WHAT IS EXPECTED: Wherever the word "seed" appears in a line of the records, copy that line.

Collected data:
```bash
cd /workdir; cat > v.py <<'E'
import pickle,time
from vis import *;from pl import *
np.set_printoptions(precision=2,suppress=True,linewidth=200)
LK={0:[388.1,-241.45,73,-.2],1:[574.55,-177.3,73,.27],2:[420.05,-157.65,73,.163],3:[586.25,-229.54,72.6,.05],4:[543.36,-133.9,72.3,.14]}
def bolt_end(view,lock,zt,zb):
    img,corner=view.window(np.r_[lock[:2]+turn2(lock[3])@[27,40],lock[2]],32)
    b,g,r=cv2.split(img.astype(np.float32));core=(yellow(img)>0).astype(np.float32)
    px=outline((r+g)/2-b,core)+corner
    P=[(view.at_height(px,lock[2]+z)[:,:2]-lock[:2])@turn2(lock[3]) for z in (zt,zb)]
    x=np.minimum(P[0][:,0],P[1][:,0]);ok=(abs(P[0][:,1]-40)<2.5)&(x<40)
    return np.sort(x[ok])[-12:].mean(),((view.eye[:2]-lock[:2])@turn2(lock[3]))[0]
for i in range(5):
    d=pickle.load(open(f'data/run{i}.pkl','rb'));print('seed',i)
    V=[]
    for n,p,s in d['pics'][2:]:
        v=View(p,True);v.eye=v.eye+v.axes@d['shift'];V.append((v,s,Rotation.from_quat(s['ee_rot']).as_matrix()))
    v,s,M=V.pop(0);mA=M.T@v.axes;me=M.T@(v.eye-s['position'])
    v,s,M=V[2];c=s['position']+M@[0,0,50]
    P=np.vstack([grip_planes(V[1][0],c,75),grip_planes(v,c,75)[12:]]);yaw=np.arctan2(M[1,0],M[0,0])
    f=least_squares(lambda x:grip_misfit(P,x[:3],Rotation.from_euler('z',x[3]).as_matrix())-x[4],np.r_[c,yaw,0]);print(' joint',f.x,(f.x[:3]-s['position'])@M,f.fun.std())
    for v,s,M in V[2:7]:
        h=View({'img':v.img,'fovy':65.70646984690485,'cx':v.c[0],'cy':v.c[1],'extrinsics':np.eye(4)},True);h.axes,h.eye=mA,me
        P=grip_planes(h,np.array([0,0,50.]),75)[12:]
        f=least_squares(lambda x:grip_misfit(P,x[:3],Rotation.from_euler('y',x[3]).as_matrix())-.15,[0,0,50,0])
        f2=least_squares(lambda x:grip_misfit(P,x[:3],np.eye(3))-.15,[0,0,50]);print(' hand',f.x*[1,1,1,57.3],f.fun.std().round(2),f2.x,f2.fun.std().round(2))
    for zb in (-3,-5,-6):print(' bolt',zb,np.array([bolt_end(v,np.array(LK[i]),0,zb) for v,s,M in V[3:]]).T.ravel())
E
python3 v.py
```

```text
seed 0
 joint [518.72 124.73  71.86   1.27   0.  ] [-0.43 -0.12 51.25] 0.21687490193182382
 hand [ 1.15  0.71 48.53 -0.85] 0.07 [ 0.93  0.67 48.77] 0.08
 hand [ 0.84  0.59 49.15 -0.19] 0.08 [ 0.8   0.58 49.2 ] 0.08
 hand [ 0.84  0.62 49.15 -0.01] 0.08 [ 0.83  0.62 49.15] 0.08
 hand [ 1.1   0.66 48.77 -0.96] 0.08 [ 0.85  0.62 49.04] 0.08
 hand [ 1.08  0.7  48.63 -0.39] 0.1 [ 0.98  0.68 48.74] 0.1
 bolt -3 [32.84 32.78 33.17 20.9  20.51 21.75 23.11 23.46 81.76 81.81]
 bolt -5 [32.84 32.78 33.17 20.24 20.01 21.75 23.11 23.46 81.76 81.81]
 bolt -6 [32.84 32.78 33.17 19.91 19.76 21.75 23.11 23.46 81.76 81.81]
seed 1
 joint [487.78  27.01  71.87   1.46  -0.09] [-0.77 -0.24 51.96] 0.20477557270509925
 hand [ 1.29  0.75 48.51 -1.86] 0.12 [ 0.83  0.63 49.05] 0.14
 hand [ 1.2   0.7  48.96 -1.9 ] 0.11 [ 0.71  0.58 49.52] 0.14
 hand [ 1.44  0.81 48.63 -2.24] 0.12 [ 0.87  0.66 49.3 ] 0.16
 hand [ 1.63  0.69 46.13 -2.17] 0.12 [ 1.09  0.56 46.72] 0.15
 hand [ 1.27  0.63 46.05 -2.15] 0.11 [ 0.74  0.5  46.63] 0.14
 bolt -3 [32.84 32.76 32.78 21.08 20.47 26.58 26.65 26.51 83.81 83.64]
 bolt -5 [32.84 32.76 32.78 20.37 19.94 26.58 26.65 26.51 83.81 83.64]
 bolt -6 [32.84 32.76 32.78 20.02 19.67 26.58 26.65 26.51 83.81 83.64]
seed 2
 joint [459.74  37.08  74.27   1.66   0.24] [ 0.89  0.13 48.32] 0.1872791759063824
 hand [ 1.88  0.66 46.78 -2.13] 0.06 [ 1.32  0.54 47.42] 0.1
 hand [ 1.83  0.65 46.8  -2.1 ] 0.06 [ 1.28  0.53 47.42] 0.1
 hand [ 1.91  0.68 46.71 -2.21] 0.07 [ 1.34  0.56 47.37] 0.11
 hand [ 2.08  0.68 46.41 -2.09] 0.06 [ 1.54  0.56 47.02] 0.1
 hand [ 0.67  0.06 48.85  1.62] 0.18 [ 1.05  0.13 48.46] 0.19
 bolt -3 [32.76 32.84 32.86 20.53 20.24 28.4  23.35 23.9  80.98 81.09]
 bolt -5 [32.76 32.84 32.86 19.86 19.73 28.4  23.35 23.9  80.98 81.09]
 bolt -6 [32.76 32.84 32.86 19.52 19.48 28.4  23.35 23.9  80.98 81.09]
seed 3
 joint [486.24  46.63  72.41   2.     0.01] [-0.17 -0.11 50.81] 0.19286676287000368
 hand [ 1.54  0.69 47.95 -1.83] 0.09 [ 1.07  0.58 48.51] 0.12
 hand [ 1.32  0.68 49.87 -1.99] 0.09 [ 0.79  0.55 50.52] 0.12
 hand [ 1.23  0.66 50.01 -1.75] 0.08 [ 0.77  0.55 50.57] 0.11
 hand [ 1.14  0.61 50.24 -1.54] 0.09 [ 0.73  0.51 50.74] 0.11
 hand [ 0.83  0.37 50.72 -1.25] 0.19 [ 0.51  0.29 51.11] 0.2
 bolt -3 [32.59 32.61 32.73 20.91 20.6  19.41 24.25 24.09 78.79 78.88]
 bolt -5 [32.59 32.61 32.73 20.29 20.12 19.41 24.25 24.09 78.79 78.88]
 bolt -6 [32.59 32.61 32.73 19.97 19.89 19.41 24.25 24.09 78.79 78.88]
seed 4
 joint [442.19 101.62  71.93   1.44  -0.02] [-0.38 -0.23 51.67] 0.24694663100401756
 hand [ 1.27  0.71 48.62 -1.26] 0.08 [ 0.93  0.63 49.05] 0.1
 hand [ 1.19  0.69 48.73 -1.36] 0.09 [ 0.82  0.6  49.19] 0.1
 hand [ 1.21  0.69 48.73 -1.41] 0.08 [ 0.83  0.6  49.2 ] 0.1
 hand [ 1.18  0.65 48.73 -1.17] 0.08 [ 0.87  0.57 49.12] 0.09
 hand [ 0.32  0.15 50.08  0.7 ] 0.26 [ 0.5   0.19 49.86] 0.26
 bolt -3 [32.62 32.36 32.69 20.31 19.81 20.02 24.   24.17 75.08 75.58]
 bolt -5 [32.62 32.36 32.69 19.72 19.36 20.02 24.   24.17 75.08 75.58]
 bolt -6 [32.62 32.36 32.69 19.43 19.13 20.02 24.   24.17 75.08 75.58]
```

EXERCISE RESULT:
    d=pickle.load(open(f'data/run{i}.pkl','rb'));print('seed',i)
seed 0
seed 1
seed 2
seed 3
seed 4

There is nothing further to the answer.